Carissima Ebe, luogo bellissimo, lavoro pesante, cibo decoroso, Einaudi elusivo, compagni amichevoli, compagnia insopportabile, ti medito amorosamente, arrivo sabato 17 alle ore 19,30 (mi danno la cena in aereo, ma io non la prendo). Bacioni dal Giorgio. (MANGANELLI 2016, p. 39)

A queste riunioni di programmazione dell’Einaudi, quindi, erano presenti gli interni della redazione e venivano anche invitati i consulenti delle varie discipline, tra cui lo stesso Manganelli che, in tali occasioni, quando doveva comunicare un suo giudizio negativo su un qualche libro di un autore inglese o americano che aveva letto o a cui aveva lavorato, esclamava: «è un no disgustato»; o «sto leggendo con odio».

Giorgio Manganelli a Dogliani, in Piemonte, colto in flagrante con un panino in mano sulla soglia di una salumeria, durante la pausa di una riunione Einaudi.

Del suo impegno e della sua collaborazione per l’Einaudi scherzava in tono affettuoso con un altro consulente della casa editrice, uno dei suoi amici più fidati, Guido Davico Bonino, come emerge dalla corrispondenza tra i due:

Caro Davico, ho ancora qualche giorno agitato, ma dalla prossima settimana sarò sangue verginale versato sulle fondamenta della casa Einaudi. (MANGANELLI – DAVICO BONINO maggio 1965)

E ancora:

Caro Davico, nella mia stanza si aderge il mirabile totem einaudiano, tutto farcito di libri, la dolcissima, estiva Befana del Consulente: te ne sono molto grato, lo sventrerò, il totem, tra pochi giorni, e ne caverò viscere di dottrina e benevolenza, a propizio riparo alle canicole che già latrano. (MANGANELLI – DAVICO BONINO giugno 1965)

Del periodo einaudiano si ricorda anche la fatica che Manganelli faceva a trovare i testi inviatigli dalla casa editrice, perché, oltre a essere distratto e disordinato, faceva numerosi traslochi, spostandosi continuamente di casa in casa e cambiando indirizzo.

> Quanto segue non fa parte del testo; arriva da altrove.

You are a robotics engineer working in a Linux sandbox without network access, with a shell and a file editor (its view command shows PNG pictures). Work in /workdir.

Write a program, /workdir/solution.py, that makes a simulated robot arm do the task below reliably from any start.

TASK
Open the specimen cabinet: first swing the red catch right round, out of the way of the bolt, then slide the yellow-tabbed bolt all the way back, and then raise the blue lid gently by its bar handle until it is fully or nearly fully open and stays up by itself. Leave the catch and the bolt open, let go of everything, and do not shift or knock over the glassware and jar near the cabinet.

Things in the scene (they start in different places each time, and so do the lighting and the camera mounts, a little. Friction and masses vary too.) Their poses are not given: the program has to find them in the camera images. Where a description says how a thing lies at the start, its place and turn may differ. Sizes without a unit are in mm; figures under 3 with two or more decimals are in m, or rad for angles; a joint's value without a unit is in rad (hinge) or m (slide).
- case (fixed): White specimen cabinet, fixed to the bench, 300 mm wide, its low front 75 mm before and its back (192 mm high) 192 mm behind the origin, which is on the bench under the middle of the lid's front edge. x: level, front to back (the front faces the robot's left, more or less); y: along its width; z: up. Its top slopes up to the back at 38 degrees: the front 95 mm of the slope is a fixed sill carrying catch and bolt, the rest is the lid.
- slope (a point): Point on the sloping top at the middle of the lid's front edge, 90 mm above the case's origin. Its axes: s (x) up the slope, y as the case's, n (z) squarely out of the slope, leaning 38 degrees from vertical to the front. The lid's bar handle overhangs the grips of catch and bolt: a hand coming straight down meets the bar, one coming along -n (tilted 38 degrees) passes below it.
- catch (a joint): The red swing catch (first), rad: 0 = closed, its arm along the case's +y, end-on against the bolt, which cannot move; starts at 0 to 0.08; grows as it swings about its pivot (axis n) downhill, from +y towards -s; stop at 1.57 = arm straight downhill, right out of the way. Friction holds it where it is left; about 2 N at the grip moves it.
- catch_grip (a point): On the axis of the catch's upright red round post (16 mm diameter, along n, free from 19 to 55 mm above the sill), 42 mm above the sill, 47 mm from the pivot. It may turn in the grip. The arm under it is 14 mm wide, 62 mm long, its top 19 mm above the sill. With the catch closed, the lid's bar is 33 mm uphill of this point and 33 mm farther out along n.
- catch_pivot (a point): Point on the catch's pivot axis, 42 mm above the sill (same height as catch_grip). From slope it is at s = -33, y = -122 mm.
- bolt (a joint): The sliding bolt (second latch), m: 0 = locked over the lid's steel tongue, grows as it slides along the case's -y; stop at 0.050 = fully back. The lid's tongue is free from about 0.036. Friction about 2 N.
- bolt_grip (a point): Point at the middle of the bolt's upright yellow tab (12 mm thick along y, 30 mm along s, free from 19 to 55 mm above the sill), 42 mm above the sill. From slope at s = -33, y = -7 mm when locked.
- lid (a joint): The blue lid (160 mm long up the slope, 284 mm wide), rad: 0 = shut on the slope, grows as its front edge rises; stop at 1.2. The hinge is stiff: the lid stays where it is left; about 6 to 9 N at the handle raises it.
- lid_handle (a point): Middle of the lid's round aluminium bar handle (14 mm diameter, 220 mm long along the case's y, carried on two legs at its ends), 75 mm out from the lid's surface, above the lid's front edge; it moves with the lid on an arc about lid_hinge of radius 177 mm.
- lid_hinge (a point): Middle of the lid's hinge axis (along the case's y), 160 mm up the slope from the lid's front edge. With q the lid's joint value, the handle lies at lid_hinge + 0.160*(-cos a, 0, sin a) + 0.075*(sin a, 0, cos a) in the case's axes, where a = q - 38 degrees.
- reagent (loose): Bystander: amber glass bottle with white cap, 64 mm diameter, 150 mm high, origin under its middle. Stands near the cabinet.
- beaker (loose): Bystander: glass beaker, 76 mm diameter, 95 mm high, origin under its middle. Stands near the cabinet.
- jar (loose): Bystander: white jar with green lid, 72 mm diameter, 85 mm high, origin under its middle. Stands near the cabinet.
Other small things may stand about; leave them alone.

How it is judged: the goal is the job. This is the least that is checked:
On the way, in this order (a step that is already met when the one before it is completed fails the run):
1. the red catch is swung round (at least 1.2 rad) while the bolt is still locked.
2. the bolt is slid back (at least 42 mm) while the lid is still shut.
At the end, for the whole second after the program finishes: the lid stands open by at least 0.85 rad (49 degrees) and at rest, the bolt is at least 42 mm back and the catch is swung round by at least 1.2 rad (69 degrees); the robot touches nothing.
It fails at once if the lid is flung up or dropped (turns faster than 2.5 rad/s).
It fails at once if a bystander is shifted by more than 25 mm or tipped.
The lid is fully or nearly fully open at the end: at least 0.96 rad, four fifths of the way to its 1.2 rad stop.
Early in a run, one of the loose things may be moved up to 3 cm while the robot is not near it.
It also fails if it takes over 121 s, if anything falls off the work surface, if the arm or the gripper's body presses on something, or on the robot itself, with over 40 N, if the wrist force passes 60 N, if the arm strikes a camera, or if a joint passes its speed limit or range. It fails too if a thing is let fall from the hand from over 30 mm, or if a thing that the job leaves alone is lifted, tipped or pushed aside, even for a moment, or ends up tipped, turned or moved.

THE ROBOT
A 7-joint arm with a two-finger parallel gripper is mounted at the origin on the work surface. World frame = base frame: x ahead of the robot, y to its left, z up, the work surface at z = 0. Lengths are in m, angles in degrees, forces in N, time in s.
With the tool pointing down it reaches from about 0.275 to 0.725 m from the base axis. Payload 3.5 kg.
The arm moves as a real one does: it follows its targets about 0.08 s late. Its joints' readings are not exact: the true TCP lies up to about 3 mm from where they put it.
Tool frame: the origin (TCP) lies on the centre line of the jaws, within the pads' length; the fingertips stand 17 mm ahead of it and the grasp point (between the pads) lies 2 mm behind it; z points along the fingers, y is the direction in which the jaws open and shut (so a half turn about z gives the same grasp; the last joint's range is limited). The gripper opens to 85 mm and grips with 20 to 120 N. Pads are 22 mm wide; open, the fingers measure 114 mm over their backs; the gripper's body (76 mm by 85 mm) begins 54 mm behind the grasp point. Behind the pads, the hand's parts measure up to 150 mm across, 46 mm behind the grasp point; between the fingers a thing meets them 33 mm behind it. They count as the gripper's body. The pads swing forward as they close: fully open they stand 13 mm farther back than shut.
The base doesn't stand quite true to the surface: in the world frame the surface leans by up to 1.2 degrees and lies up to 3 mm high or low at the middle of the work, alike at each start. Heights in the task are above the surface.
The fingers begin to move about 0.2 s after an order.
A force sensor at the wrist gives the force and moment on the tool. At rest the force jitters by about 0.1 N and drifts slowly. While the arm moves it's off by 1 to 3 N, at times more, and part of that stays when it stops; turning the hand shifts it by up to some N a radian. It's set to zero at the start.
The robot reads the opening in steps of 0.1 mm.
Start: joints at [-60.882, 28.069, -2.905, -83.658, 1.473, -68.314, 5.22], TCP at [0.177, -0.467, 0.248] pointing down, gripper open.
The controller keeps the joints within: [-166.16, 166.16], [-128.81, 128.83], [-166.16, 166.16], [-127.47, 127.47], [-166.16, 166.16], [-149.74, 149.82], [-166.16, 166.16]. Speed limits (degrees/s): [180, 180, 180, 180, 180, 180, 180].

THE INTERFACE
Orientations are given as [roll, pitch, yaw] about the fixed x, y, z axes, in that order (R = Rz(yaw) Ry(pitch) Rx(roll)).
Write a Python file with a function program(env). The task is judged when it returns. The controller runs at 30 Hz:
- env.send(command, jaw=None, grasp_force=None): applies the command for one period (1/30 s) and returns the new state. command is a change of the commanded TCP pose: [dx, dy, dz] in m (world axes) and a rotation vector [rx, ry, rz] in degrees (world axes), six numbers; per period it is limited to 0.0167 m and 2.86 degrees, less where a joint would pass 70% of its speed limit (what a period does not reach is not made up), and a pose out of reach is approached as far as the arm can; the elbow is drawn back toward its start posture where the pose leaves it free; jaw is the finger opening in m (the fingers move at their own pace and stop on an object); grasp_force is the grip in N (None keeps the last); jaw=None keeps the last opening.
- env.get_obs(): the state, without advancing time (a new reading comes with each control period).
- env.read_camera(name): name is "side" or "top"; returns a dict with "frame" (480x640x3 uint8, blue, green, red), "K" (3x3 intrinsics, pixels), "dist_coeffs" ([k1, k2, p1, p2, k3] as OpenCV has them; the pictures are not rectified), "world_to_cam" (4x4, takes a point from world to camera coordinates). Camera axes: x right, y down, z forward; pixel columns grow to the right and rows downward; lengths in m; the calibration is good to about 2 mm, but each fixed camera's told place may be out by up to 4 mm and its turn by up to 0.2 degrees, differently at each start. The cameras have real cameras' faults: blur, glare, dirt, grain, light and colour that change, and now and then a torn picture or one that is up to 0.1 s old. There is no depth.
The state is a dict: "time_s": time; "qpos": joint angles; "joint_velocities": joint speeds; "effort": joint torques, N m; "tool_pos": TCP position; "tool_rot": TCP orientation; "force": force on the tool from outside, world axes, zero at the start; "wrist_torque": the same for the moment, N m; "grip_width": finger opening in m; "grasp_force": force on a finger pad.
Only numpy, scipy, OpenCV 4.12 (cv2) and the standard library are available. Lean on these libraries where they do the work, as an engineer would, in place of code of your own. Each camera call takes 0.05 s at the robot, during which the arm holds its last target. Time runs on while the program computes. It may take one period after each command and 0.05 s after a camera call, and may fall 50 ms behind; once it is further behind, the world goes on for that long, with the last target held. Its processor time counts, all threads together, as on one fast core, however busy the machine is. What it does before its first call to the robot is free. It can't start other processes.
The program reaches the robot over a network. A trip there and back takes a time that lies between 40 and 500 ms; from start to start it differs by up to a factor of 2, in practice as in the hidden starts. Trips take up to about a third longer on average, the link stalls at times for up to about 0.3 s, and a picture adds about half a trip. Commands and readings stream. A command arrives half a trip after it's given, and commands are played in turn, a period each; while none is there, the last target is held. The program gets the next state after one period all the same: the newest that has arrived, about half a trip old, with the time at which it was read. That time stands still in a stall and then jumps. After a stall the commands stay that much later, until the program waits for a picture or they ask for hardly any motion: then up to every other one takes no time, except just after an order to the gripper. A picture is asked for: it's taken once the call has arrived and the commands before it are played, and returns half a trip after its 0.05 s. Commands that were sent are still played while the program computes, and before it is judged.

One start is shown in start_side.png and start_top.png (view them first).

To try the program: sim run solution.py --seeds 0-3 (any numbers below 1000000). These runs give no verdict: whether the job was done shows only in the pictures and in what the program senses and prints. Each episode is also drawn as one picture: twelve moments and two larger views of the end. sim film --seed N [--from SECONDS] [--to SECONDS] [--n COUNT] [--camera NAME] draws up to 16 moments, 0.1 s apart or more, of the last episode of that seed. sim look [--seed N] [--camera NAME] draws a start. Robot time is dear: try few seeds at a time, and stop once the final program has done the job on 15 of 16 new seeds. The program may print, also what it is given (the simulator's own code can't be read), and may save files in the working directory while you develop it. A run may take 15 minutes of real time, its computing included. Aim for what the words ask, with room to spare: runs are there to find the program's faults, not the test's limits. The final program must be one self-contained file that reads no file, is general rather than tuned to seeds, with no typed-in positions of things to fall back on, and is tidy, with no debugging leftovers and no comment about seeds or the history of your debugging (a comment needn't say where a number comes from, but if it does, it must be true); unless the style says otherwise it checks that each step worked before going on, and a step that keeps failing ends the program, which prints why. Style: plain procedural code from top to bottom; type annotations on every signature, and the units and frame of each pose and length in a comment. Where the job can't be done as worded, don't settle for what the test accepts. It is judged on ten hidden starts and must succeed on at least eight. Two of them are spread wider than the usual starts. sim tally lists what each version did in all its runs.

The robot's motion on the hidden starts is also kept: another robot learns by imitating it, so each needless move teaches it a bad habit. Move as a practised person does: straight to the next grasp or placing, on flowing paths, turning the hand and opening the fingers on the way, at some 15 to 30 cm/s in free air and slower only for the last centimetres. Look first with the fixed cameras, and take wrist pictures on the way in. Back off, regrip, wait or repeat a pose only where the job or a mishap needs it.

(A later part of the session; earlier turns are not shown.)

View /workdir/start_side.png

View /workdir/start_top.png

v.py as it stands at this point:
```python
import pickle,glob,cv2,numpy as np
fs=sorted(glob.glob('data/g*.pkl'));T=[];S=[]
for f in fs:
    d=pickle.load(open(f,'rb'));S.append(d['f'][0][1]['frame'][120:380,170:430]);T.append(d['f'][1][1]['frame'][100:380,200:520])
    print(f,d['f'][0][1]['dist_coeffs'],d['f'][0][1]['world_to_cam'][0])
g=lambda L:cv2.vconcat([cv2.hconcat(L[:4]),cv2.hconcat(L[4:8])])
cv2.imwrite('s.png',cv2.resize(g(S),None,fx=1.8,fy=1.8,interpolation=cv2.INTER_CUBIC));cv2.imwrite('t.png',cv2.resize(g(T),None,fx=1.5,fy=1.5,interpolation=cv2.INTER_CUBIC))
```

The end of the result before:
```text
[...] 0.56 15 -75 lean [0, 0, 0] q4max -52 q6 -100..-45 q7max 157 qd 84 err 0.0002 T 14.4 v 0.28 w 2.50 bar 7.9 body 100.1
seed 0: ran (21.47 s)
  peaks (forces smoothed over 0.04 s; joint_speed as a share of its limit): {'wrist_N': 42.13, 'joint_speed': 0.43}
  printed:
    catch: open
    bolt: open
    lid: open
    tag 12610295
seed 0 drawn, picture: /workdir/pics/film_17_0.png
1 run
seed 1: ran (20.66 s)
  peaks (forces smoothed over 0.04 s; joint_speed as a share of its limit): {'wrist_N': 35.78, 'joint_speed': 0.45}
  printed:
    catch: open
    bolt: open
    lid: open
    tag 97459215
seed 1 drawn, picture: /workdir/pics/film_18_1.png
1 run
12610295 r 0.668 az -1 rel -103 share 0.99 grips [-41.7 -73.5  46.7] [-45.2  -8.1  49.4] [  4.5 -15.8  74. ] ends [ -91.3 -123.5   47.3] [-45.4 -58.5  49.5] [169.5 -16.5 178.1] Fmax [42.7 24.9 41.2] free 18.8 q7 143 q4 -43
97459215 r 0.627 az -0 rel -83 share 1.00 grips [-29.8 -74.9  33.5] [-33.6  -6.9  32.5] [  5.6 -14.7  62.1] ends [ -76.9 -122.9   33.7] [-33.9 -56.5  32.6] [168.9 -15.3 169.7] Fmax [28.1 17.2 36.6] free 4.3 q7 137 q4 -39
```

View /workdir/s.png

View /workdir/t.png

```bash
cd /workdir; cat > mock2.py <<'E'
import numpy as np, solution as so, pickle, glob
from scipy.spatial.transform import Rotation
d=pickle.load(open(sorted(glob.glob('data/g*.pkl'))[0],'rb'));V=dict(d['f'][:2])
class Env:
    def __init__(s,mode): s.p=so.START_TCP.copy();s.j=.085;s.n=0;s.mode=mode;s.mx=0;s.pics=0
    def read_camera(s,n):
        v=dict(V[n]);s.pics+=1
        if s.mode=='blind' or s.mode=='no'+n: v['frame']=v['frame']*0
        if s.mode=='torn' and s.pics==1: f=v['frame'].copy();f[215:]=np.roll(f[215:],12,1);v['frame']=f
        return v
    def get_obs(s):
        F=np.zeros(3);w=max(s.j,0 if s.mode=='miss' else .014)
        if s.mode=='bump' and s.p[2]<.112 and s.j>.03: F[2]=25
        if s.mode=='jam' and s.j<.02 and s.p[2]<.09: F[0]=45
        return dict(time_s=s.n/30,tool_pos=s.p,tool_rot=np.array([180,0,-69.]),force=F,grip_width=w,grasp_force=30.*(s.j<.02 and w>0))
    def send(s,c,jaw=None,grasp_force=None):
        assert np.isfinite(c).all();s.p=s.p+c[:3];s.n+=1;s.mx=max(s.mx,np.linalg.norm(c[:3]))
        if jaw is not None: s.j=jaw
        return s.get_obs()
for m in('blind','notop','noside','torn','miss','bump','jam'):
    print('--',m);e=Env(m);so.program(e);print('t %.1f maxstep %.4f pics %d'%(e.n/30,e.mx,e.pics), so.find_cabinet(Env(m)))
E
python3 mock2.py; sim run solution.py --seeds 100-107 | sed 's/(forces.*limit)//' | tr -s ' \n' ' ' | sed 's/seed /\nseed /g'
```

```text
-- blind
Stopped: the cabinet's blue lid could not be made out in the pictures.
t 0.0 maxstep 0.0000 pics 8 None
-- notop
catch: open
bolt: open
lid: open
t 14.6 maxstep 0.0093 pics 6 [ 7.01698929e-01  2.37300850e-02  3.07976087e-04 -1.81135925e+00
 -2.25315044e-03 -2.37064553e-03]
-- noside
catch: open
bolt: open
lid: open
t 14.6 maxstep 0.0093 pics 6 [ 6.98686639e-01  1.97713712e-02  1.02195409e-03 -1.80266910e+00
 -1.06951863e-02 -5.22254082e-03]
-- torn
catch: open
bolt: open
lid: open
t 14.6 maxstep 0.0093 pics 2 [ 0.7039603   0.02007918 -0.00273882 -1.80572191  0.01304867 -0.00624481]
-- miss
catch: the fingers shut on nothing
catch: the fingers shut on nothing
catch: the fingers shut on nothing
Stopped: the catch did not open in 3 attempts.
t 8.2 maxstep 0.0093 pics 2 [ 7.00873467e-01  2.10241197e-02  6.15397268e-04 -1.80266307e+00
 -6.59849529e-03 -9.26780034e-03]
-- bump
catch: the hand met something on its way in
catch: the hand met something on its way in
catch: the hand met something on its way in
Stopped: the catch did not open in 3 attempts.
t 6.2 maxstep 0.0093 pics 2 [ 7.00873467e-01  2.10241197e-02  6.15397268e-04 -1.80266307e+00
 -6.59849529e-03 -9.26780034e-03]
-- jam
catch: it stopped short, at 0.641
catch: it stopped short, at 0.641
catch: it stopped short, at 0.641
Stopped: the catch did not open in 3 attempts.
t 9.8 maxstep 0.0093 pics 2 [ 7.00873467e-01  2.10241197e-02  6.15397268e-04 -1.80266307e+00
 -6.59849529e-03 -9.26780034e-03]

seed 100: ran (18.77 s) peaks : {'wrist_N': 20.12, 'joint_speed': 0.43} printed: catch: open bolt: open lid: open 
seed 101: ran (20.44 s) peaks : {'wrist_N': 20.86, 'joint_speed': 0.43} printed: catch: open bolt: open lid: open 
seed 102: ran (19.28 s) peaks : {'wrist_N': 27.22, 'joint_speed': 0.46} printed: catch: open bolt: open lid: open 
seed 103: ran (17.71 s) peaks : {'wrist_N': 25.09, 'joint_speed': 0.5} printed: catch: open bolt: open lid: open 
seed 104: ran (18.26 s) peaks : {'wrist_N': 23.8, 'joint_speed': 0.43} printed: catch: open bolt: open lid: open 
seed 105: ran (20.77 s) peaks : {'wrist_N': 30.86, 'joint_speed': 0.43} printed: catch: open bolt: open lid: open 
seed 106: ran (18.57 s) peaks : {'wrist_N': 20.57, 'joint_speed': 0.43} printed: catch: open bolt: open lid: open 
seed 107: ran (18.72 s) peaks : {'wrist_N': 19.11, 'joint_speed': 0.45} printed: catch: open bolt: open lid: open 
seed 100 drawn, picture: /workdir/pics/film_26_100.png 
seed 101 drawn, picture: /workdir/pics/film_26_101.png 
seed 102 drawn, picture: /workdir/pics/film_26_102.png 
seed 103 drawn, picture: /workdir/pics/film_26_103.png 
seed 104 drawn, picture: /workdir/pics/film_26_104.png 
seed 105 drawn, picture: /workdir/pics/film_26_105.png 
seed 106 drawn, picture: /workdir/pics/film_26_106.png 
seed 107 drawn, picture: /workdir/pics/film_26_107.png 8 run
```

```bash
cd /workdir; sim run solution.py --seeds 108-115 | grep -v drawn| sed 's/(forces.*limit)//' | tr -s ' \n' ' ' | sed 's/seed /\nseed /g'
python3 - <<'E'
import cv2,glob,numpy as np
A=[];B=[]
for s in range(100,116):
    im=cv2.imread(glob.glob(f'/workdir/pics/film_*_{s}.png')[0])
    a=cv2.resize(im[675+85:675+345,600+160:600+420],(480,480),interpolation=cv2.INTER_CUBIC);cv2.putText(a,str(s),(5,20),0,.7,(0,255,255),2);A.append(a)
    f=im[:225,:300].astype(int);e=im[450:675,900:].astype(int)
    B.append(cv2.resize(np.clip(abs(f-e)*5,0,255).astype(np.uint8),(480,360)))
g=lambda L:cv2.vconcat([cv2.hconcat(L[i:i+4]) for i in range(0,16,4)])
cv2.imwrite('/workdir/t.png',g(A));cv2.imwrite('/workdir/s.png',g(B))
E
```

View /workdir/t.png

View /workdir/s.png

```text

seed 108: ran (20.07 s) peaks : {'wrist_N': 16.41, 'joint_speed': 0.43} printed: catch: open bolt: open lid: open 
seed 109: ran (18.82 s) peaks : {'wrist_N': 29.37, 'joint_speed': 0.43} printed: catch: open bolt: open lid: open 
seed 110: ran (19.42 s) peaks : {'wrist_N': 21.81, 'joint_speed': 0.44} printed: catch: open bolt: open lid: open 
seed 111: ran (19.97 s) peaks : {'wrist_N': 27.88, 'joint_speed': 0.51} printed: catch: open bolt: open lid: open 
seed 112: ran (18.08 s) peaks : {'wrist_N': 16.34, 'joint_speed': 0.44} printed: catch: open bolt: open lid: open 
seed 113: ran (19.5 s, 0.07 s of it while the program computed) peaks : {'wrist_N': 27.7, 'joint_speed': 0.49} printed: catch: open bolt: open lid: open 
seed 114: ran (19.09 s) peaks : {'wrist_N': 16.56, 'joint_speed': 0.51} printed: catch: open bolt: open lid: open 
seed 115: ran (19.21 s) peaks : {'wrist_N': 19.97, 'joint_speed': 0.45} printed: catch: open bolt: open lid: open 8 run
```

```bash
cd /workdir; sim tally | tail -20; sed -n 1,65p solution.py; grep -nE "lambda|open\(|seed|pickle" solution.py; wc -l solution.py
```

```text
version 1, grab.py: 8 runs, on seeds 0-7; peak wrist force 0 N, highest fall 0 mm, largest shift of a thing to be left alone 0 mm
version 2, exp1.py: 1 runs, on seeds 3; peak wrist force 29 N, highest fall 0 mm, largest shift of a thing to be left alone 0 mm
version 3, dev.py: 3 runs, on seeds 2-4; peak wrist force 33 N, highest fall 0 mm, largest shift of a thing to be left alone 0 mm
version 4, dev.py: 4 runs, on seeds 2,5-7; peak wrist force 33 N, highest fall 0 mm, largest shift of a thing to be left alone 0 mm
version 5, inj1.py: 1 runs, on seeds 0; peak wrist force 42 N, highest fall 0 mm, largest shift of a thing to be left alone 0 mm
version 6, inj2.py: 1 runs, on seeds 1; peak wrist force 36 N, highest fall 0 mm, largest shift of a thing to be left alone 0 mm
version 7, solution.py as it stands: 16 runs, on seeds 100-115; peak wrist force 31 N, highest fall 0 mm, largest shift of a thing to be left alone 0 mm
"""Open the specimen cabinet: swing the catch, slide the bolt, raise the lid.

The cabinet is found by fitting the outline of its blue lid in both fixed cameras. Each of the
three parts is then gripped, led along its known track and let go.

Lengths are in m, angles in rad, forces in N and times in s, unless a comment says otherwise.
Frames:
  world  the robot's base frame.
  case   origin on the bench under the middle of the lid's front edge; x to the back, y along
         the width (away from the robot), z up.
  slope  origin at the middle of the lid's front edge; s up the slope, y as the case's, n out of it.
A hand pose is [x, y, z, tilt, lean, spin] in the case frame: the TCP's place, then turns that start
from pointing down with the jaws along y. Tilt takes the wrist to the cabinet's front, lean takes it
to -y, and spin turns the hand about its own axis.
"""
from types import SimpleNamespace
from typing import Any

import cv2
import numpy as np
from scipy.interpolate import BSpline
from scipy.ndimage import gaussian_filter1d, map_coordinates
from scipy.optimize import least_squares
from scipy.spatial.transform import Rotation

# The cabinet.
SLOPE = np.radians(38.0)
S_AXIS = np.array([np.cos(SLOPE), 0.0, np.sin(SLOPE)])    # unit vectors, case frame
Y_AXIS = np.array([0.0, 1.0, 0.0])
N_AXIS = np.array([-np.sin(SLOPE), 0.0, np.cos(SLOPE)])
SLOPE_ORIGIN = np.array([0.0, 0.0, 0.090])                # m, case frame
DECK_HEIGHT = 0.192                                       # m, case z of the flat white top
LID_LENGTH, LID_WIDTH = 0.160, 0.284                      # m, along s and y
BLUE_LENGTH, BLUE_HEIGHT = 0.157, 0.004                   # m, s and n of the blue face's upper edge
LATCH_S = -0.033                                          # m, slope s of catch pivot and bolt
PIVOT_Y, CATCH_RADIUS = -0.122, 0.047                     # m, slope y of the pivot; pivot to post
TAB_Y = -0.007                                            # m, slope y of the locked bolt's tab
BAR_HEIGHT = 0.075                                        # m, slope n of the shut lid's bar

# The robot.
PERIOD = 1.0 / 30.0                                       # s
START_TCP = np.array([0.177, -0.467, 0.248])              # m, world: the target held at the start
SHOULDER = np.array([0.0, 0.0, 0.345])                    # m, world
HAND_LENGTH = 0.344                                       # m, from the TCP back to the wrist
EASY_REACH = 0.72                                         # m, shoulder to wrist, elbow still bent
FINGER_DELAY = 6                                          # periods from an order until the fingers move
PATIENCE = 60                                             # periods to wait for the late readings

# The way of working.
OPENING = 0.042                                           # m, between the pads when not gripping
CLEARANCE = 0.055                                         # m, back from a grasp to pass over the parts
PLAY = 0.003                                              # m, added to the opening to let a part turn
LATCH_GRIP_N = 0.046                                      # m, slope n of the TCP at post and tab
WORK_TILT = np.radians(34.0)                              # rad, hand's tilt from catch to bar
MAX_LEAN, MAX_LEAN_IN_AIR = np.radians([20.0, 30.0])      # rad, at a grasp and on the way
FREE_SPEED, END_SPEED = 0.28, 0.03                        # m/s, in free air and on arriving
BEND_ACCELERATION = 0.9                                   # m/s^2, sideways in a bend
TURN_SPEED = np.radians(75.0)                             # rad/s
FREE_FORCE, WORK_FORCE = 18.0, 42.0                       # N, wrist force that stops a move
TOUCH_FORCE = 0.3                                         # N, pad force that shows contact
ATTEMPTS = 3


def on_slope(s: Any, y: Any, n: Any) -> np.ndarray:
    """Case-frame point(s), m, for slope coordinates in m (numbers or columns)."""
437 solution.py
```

Dunque poteva capitare che il Manga ricevesse la corrispondenza dell’Einaudi all’indirizzo sbagliato. E di questi equivoci e inconvenienti si stizziva perché in casa editrice, secondo lui, non si teneva conto di questo suo nomadismo e di questa abitudine a traslocare, come testimoniato da questa “bizzosissima” lettera, destinata a Paolo Fossati:

Ricevo promiscuamente lettere einaudiane, notiziari ed ora anche soldi e manoscritti al vecchio indirizzo di Via Germanico 96. Vorrei pregarti di persuaderli, gli einaudiani, che io sto tutto in un’unica casa, ed essa è questa donde ti scrivo, Via Monte del Gallo 26. La loro incredulità nei confronti dei miei traslochi mi offende. (MANGANELLI – FOSSATI giugno 1970)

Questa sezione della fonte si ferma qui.